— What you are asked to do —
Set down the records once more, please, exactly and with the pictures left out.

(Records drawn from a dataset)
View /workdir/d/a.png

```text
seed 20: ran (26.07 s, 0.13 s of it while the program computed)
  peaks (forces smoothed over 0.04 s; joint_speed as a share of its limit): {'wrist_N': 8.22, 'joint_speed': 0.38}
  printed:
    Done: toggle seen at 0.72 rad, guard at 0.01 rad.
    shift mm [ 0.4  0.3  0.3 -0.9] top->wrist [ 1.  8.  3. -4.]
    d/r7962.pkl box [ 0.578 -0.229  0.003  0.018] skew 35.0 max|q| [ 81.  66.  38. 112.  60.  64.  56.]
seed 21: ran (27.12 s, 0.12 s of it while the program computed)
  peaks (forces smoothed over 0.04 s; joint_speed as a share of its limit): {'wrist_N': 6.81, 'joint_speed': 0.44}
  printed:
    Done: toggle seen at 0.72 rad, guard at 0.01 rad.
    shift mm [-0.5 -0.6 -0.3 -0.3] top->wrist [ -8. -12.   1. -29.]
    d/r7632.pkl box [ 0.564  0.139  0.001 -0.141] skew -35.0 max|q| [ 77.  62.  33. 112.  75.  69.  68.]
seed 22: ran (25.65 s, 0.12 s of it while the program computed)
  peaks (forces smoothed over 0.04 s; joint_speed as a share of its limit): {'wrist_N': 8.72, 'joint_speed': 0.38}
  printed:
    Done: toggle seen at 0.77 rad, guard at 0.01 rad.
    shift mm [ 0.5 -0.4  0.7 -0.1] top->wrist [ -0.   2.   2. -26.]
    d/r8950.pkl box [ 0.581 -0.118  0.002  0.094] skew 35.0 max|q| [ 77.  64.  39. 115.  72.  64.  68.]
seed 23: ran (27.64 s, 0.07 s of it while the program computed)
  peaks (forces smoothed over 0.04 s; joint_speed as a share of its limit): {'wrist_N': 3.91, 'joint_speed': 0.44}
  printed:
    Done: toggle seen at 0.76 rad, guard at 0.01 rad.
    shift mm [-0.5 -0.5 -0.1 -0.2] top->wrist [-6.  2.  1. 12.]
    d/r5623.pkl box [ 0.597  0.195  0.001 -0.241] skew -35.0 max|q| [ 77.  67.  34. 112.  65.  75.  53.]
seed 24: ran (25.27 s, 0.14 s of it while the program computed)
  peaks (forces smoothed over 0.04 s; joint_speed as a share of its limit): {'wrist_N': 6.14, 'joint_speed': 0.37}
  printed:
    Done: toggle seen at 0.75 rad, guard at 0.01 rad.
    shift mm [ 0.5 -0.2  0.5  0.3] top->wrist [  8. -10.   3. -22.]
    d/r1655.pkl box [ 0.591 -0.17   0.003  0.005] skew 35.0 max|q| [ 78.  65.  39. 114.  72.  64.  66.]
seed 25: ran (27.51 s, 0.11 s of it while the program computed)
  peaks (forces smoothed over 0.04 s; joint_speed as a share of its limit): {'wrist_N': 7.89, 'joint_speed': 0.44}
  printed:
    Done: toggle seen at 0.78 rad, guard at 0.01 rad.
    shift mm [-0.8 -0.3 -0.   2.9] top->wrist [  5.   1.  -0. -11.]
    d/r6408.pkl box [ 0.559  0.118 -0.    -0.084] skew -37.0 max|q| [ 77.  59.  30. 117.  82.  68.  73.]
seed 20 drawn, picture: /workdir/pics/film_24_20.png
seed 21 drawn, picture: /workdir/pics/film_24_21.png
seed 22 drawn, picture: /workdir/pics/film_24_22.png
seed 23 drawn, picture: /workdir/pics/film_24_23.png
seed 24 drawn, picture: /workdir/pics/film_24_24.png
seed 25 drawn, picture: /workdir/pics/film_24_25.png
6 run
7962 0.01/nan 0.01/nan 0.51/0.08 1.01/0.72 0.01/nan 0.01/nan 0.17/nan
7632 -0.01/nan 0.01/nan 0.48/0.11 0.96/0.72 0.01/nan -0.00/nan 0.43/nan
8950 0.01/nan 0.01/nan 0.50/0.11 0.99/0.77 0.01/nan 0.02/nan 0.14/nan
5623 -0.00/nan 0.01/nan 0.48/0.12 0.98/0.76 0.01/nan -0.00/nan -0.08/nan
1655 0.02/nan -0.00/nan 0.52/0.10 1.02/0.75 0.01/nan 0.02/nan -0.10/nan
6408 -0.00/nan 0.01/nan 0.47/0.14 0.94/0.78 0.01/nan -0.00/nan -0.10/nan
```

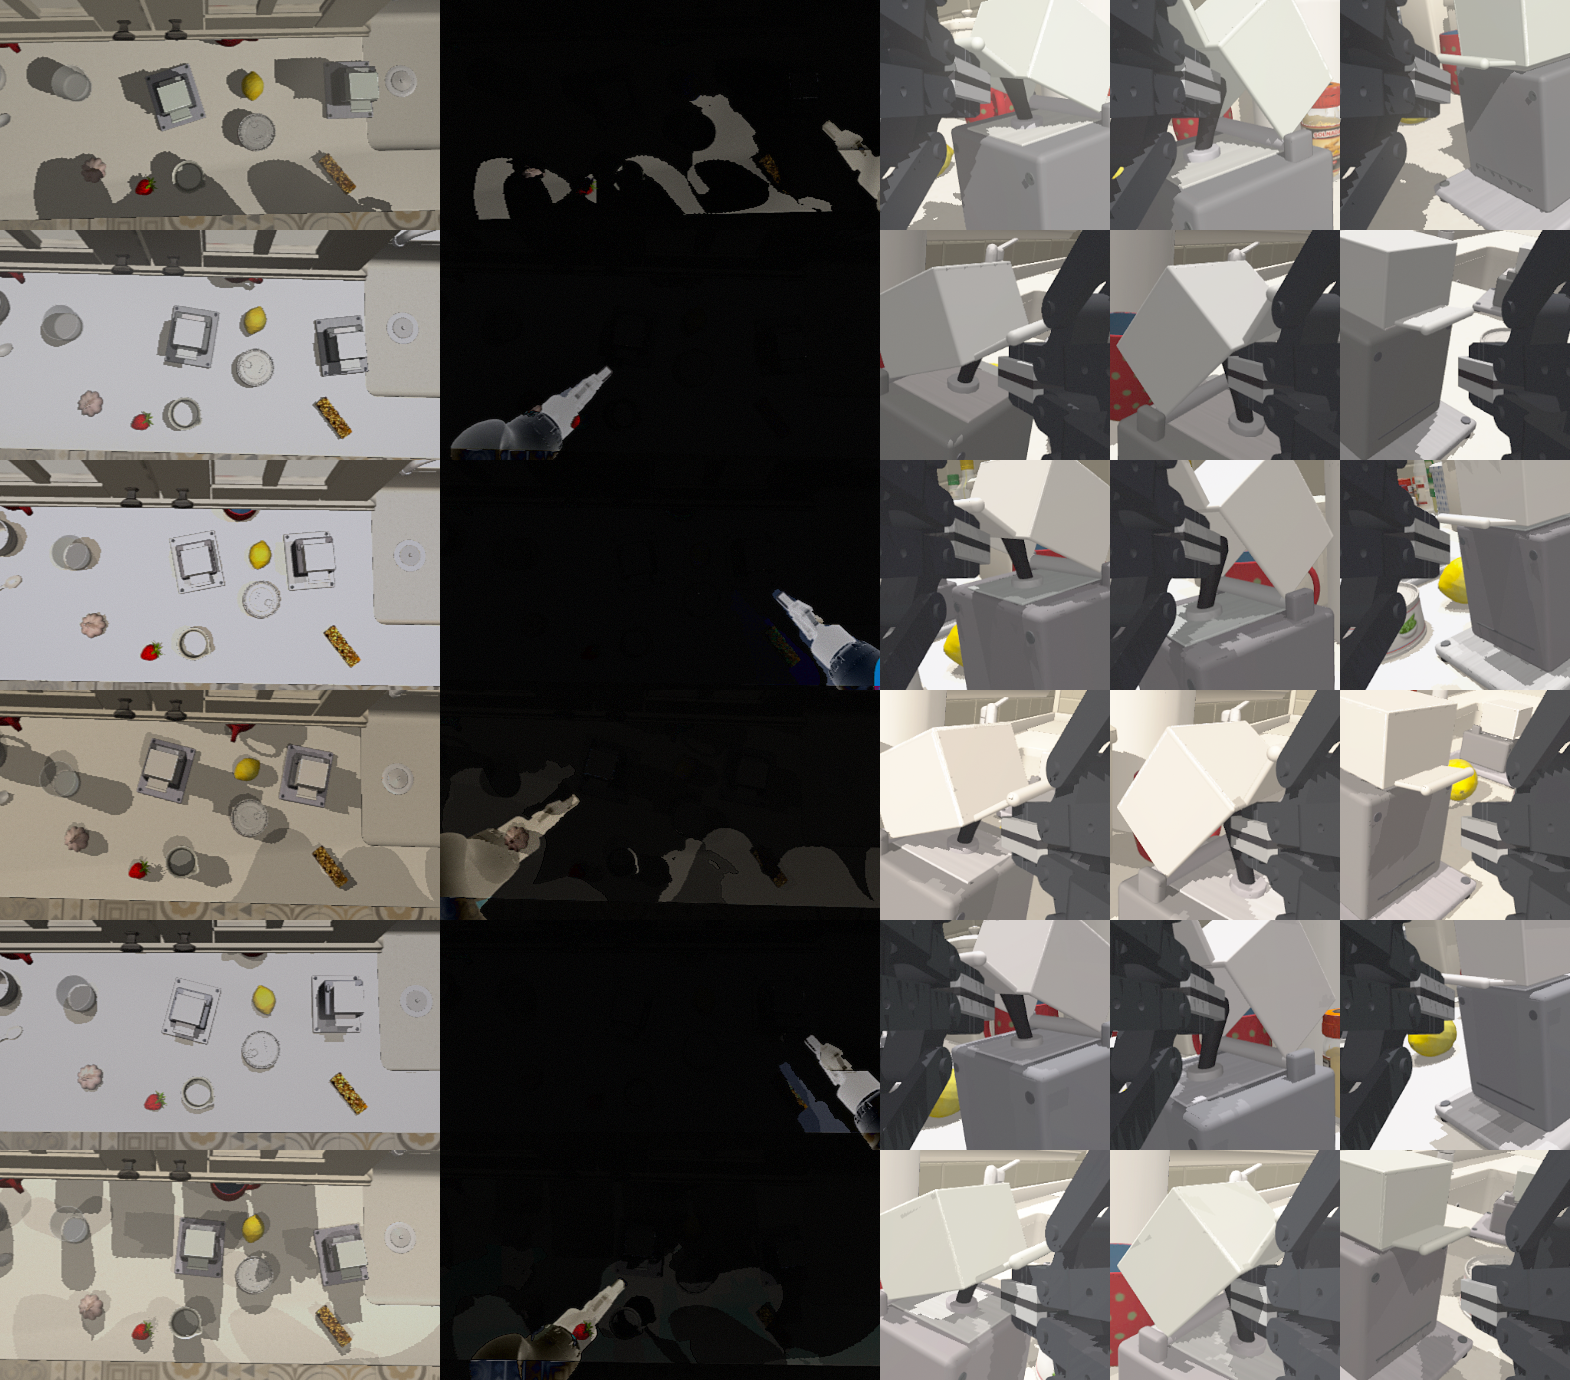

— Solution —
View /workdir/d/a.png

```text
seed 20: ran (26.07 s, 0.13 s of it while the program computed)
  peaks (forces smoothed over 0.04 s; joint_speed as a share of its limit): {'wrist_N': 8.22, 'joint_speed': 0.38}
  printed:
    Done: toggle seen at 0.72 rad, guard at 0.01 rad.
    shift mm [ 0.4  0.3  0.3 -0.9] top->wrist [ 1.  8.  3. -4.]
    d/r7962.pkl box [ 0.578 -0.229  0.003  0.018] skew 35.0 max|q| [ 81.  66.  38. 112.  60.  64.  56.]
seed 21: ran (27.12 s, 0.12 s of it while the program computed)
  peaks (forces smoothed over 0.04 s; joint_speed as a share of its limit): {'wrist_N': 6.81, 'joint_speed': 0.44}
  printed:
    Done: toggle seen at 0.72 rad, guard at 0.01 rad.
    shift mm [-0.5 -0.6 -0.3 -0.3] top->wrist [ -8. -12.   1. -29.]
    d/r7632.pkl box [ 0.564  0.139  0.001 -0.141] skew -35.0 max|q| [ 77.  62.  33. 112.  75.  69.  68.]
seed 22: ran (25.65 s, 0.12 s of it while the program computed)
  peaks (forces smoothed over 0.04 s; joint_speed as a share of its limit): {'wrist_N': 8.72, 'joint_speed': 0.38}
  printed:
    Done: toggle seen at 0.77 rad, guard at 0.01 rad.
    shift mm [ 0.5 -0.4  0.7 -0.1] top->wrist [ -0.   2.   2. -26.]
    d/r8950.pkl box [ 0.581 -0.118  0.002  0.094] skew 35.0 max|q| [ 77.  64.  39. 115.  72.  64.  68.]
seed 23: ran (27.64 s, 0.07 s of it while the program computed)
  peaks (forces smoothed over 0.04 s; joint_speed as a share of its limit): {'wrist_N': 3.91, 'joint_speed': 0.44}
  printed:
    Done: toggle seen at 0.76 rad, guard at 0.01 rad.
    shift mm [-0.5 -0.5 -0.1 -0.2] top->wrist [-6.  2.  1. 12.]
    d/r5623.pkl box [ 0.597  0.195  0.001 -0.241] skew -35.0 max|q| [ 77.  67.  34. 112.  65.  75.  53.]
seed 24: ran (25.27 s, 0.14 s of it while the program computed)
  peaks (forces smoothed over 0.04 s; joint_speed as a share of its limit): {'wrist_N': 6.14, 'joint_speed': 0.37}
  printed:
    Done: toggle seen at 0.75 rad, guard at 0.01 rad.
    shift mm [ 0.5 -0.2  0.5  0.3] top->wrist [  8. -10.   3. -22.]
    d/r1655.pkl box [ 0.591 -0.17   0.003  0.005] skew 35.0 max|q| [ 78.  65.  39. 114.  72.  64.  66.]
seed 25: ran (27.51 s, 0.11 s of it while the program computed)
  peaks (forces smoothed over 0.04 s; joint_speed as a share of its limit): {'wrist_N': 7.89, 'joint_speed': 0.44}
  printed:
    Done: toggle seen at 0.78 rad, guard at 0.01 rad.
    shift mm [-0.8 -0.3 -0.   2.9] top->wrist [  5.   1.  -0. -11.]
    d/r6408.pkl box [ 0.559  0.118 -0.    -0.084] skew -37.0 max|q| [ 77.  59.  30. 117.  82.  68.  73.]
seed 20 drawn, picture: /workdir/pics/film_24_20.png
seed 21 drawn, picture: /workdir/pics/film_24_21.png
seed 22 drawn, picture: /workdir/pics/film_24_22.png
seed 23 drawn, picture: /workdir/pics/film_24_23.png
seed 24 drawn, picture: /workdir/pics/film_24_24.png
seed 25 drawn, picture: /workdir/pics/film_24_25.png
6 run
7962 0.01/nan 0.01/nan 0.51/0.08 1.01/0.72 0.01/nan 0.01/nan 0.17/nan
7632 -0.01/nan 0.01/nan 0.48/0.11 0.96/0.72 0.01/nan -0.00/nan 0.43/nan
8950 0.01/nan 0.01/nan 0.50/0.11 0.99/0.77 0.01/nan 0.02/nan 0.14/nan
5623 -0.00/nan 0.01/nan 0.48/0.12 0.98/0.76 0.01/nan -0.00/nan -0.08/nan
1655 0.02/nan -0.00/nan 0.52/0.10 1.02/0.75 0.01/nan 0.02/nan -0.10/nan
6408 -0.00/nan 0.01/nan 0.47/0.14 0.94/0.78 0.01/nan -0.00/nan -0.10/nan
```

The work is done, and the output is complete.